As retired Lt. Gen. Keith M. Huber, MTSU senior adviser for veterans and leadership initiatives, concluded the MTSU 9/11 Remembrance ceremony Wednesday (Sept. 11), he introduced special guest Rodney Atkins.
Moments later, the country music entertainer with a heart for military personnel and veterans, brought a surprise announcement regarding next year’s 9/11 activities on campus: He will hold a benefit concert in Murphy Center.
The 9/11 Remembrance event, coordinated by the Charlie and Hazel Daniels Veterans and Military Family Center and held this year in the Miller Education Center atrium, commemorated the 18thanniversary of a series of four coordinated terrorist suicide attacks by the extremist group al-Qaida on U.S. landmarks, which occurred Sept. 11, 2001.
“I would like to do more than just say thanks (for inviting me here today),” Atkins said. “I have asked the general (Huber) if he would allow me to contribute my time, as an artist, to hold a benefit concert right here at MTSU in Murphy Center, to raise money to support both the Daniels Center and Operation Song, a nonprofit group that helps veterans express their feelings and emotions through songwriting.”
“We will hold this concert one year from today and it will be a tribute to our active-duty troops, our veterans, our first responders serving in our cities and states,” he added. “And I will be asking some of my friends to join me on stage and contribute their time and music to the cause.”
Huber, who provided the welcome, introductions and closing remarks, told the audience “to take time to talk to some of the people here today. Ask yourself, ‘where was I (when 9/11 happened)? What was on my day planner? How it changed my life forever.’ … If this was your last day (to live), who would you call and say, ‘I forgive you’ or ‘I love you.’”

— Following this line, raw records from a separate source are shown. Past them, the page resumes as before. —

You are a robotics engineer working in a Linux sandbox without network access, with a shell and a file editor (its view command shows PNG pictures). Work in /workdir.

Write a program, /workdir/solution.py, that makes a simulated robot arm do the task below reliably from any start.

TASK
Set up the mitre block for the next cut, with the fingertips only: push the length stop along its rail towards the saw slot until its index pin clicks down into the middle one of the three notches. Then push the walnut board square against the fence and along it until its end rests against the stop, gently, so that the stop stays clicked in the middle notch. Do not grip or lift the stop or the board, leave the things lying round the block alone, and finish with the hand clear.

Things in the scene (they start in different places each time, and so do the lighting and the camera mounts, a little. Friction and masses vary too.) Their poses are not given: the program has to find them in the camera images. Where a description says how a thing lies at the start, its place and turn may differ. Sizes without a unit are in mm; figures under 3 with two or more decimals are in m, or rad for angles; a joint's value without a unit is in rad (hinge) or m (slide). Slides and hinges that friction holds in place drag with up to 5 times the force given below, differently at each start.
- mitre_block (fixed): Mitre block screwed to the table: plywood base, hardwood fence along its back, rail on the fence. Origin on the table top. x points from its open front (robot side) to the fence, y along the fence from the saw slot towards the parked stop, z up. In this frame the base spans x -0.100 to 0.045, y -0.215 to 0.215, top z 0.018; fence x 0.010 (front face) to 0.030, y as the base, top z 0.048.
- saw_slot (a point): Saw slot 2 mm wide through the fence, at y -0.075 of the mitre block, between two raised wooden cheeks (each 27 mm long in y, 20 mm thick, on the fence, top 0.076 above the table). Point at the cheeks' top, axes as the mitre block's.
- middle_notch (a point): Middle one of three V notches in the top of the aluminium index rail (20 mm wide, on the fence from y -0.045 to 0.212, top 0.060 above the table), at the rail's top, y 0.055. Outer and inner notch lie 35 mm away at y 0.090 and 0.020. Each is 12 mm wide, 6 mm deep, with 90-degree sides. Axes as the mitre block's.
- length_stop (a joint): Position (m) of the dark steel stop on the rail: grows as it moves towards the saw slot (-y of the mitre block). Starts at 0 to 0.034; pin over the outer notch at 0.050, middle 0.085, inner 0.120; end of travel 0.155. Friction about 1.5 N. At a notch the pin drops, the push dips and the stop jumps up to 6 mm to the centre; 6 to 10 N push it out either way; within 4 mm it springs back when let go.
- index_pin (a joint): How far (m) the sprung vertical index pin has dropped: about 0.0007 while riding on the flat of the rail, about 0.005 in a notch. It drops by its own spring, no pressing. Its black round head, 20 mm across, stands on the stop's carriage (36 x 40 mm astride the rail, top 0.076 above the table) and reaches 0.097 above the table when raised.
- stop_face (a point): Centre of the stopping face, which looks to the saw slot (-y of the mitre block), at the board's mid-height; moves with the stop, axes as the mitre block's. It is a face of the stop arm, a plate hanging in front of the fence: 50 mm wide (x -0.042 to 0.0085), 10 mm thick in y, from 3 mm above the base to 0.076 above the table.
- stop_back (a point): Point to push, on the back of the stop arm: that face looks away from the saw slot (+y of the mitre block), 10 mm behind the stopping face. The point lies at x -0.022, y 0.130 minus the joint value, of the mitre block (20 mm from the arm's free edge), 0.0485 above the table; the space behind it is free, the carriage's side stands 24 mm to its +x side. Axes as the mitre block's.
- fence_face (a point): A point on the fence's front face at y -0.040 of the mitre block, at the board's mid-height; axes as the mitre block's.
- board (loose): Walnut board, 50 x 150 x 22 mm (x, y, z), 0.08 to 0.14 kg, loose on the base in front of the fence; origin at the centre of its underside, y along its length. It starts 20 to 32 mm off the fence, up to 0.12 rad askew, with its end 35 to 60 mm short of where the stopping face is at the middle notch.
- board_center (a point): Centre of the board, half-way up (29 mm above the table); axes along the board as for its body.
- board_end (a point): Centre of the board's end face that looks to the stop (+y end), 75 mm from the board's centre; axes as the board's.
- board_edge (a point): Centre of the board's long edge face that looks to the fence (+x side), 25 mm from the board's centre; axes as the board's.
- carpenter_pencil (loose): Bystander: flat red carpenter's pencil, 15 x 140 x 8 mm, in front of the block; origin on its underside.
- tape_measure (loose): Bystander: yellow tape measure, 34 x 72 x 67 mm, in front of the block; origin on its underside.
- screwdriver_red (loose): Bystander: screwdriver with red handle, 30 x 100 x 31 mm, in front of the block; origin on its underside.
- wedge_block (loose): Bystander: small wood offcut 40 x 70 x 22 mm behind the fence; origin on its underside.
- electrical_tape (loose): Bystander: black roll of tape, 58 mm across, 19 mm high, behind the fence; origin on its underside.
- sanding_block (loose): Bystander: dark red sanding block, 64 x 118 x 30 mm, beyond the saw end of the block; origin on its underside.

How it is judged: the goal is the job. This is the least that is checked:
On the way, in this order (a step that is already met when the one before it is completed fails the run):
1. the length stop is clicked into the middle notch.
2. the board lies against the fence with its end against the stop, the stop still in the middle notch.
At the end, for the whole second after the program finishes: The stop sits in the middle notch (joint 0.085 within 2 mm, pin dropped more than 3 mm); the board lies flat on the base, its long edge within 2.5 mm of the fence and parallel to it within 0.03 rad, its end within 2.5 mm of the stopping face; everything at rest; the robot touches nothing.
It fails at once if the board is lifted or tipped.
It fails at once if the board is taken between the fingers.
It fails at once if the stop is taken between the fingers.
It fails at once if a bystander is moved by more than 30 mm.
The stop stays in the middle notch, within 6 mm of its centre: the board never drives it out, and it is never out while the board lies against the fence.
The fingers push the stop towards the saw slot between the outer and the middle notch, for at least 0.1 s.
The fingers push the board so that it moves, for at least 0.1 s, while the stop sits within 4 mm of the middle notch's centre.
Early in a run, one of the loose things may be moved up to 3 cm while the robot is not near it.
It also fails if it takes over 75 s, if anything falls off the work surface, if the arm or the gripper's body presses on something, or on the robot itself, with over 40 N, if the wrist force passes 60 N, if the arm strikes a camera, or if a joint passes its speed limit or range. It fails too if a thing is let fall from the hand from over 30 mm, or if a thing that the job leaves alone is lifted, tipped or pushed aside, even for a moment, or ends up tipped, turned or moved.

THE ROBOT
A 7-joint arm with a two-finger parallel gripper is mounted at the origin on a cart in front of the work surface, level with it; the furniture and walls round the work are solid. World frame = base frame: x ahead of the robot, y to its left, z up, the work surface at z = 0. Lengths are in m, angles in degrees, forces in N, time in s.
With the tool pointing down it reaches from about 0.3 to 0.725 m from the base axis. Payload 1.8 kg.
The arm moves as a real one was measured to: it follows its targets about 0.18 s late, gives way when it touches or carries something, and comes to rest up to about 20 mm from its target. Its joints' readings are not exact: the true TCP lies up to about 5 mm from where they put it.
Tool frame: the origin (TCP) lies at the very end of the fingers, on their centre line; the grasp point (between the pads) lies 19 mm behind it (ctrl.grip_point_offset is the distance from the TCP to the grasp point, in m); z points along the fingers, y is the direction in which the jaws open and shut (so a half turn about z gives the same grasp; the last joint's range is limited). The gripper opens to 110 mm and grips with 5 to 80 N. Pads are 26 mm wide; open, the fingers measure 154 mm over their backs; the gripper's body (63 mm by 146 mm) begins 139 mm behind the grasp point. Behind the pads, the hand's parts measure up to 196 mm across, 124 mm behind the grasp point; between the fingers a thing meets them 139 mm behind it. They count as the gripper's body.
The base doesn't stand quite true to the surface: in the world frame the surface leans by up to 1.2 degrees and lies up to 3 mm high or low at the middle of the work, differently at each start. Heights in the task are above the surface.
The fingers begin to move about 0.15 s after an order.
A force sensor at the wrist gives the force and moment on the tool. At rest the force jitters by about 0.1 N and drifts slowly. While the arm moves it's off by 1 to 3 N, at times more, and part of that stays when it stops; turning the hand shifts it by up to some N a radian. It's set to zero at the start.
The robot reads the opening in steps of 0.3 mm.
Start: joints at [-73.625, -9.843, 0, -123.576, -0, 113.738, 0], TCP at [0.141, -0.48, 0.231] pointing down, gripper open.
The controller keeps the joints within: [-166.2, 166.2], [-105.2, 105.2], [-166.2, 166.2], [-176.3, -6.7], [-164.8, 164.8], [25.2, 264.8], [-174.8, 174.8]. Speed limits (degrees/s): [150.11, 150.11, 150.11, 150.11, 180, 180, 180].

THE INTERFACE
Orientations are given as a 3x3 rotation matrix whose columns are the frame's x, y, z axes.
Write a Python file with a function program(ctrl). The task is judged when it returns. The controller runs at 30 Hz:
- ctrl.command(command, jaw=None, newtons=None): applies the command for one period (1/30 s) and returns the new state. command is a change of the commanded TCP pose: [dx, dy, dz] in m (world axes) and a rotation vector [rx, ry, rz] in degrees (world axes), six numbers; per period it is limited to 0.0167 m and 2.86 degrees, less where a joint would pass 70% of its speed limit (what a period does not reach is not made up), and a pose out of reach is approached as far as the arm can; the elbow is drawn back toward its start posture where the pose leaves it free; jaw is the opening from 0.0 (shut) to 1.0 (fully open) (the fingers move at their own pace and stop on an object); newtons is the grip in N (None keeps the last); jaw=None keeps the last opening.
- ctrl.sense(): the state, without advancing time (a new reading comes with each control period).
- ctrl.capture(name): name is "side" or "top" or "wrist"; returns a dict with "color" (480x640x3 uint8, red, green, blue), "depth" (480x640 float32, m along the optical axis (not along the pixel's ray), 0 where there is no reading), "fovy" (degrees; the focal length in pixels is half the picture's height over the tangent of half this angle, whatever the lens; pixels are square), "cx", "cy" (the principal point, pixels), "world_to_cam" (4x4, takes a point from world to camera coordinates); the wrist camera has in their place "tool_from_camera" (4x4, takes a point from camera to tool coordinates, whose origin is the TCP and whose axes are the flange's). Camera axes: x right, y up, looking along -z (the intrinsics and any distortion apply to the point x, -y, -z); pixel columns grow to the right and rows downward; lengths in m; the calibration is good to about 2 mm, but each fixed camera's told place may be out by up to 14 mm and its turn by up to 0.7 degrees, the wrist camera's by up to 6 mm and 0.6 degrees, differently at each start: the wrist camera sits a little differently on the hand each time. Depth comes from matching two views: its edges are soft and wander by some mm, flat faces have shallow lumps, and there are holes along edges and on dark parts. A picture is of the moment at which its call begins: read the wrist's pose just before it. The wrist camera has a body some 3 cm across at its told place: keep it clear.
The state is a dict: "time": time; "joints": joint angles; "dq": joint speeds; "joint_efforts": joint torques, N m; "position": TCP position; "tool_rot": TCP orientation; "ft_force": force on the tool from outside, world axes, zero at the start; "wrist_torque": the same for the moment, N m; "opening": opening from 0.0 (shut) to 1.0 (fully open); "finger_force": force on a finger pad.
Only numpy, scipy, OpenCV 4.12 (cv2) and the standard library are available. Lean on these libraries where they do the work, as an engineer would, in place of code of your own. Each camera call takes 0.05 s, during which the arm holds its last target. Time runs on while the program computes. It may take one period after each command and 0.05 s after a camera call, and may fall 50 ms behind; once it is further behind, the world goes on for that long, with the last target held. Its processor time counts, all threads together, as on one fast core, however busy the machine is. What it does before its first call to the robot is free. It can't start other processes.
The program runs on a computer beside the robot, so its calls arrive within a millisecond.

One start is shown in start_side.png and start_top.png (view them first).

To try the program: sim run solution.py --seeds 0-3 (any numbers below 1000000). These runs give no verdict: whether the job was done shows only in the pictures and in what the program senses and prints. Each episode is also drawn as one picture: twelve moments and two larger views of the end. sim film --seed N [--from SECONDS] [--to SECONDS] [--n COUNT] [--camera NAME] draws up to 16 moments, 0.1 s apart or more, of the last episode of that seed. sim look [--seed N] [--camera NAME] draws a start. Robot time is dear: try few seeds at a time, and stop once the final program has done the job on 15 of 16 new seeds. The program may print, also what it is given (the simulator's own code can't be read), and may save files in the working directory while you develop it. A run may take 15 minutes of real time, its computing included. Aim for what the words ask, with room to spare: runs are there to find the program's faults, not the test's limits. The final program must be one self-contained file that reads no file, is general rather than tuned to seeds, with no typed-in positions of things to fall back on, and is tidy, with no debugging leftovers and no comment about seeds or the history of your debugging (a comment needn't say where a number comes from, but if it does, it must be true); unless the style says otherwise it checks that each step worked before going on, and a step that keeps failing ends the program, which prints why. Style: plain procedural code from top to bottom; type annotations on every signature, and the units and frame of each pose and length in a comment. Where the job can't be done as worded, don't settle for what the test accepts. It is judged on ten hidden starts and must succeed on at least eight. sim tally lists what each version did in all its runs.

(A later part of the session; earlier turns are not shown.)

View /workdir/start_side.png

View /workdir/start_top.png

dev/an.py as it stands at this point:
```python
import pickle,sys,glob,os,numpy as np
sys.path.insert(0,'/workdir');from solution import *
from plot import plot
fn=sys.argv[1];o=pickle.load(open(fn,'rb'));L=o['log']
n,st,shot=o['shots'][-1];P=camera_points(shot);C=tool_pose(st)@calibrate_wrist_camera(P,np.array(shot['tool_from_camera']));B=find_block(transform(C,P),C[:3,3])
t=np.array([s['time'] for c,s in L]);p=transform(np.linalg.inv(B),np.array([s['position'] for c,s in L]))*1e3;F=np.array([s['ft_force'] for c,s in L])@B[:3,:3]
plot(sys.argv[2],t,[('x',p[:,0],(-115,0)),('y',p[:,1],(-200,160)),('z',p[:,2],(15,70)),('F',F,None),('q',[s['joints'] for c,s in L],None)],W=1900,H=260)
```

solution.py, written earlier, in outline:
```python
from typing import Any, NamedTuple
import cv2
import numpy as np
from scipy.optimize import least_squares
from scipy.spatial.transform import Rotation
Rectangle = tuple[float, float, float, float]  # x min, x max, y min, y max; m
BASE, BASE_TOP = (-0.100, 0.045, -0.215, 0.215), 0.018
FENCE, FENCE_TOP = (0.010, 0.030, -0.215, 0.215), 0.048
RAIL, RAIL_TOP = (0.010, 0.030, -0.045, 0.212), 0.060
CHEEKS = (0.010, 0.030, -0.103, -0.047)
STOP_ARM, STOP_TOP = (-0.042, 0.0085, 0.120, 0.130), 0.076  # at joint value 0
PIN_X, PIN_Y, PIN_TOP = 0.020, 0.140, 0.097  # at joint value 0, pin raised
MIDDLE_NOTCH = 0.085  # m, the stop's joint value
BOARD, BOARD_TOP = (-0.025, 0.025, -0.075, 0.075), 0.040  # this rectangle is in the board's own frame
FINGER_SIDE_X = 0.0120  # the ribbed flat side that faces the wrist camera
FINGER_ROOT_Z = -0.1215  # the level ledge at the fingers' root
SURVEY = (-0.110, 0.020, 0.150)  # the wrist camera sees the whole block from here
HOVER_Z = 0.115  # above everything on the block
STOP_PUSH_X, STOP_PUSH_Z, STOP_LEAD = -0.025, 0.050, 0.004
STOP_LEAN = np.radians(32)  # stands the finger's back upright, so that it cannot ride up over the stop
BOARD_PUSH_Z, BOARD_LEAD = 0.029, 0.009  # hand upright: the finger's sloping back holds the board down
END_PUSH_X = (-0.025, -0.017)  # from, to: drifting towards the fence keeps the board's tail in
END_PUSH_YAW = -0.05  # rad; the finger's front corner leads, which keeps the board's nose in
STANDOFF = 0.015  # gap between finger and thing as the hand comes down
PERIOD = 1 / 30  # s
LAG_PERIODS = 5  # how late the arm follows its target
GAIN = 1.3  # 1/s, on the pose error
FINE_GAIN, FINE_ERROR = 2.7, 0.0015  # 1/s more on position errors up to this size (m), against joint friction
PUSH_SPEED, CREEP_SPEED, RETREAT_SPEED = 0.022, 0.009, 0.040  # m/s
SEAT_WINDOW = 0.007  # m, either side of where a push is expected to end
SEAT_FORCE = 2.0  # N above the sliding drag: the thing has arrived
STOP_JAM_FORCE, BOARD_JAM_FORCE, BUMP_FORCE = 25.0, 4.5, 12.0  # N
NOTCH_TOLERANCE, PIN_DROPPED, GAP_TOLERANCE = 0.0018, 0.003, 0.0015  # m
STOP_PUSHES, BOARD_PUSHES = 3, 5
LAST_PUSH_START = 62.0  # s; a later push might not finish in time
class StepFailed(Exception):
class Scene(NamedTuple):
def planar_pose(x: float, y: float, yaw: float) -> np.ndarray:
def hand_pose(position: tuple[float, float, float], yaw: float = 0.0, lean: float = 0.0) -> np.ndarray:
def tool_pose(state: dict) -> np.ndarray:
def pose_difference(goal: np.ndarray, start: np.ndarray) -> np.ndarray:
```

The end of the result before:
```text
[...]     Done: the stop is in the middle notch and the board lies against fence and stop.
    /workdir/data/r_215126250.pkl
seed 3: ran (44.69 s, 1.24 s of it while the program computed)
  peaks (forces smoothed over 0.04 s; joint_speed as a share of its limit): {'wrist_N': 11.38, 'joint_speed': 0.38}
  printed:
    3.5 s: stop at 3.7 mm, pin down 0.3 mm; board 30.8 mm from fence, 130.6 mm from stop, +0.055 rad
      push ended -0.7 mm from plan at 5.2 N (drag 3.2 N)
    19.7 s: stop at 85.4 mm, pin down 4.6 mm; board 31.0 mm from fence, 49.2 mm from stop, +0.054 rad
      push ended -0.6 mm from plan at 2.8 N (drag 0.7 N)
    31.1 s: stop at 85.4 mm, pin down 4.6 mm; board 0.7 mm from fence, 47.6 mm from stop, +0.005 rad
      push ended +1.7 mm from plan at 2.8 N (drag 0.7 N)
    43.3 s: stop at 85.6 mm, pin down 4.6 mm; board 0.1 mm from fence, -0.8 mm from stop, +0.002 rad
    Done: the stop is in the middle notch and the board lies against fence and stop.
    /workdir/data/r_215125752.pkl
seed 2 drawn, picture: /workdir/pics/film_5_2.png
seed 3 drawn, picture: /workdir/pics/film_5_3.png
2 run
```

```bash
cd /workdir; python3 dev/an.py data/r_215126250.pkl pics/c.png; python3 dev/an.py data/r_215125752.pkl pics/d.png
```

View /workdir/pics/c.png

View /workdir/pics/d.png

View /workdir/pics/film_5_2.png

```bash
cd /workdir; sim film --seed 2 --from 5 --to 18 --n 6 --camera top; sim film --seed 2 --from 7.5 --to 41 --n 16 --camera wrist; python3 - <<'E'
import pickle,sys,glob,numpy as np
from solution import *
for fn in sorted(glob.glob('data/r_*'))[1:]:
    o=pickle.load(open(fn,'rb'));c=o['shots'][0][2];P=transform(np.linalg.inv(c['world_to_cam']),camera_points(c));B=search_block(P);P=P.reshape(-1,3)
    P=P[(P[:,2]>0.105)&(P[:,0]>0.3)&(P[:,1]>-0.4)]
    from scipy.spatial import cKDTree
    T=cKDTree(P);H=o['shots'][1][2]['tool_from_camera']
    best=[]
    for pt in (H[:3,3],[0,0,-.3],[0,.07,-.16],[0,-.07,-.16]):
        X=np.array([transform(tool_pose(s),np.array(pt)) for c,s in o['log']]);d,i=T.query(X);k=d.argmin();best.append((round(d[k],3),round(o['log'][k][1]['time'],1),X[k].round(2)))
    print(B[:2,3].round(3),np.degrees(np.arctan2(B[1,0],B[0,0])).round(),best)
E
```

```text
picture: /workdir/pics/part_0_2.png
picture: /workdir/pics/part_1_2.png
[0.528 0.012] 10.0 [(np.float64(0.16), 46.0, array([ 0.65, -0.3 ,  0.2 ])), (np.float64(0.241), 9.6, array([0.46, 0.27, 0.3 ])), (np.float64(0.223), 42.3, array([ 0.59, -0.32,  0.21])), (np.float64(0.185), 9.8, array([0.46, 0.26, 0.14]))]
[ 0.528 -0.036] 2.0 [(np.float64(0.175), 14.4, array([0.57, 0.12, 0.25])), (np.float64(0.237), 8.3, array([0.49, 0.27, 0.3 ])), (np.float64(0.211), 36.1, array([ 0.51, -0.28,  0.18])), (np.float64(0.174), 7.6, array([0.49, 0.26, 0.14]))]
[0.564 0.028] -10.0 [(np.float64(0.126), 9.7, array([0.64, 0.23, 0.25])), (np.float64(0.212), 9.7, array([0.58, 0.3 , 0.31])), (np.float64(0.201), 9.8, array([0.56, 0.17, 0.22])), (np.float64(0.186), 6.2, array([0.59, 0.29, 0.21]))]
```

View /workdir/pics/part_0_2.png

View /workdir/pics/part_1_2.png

Atkins said more details about next year’s concert will be announced by Veterans Day, including ticket information, in November, “so this is a ‘save the date’ announcement for you to mark your calendars to join me and others for what will be a great show for a great cause.”
“It’s the least that I can do,” said Atkins, discussing why he wants to hold a Volunteer Jam-type concert. “It’s an honor to come and be a part of something, working with a great man like Gen. Huber. You want to have hit songs in your career, but the reason you want hits is so you can be a part of amazing things like this. It’s just a blessing to be a part of it.”
Atkins and his wife, Rose Falcon, just gave birth two weeks ago to a son, Scout. They also have two other sons, Ryder and Elijah.
An emotional Jennifer Vedral-Baron, VA Tennessee Valley Health Services director and one of three guest speakers, told her Sept. 11 story publicly for the first time. It involved her daughter, Kelsey Baron, a school-age child at the time, and being alone at home for 12 hours after her school dismissed, and her mother unable to leave her work until hours later. At the time, Vedral-Baron was a director of a U.S. Naval clinic at a secret, underground base.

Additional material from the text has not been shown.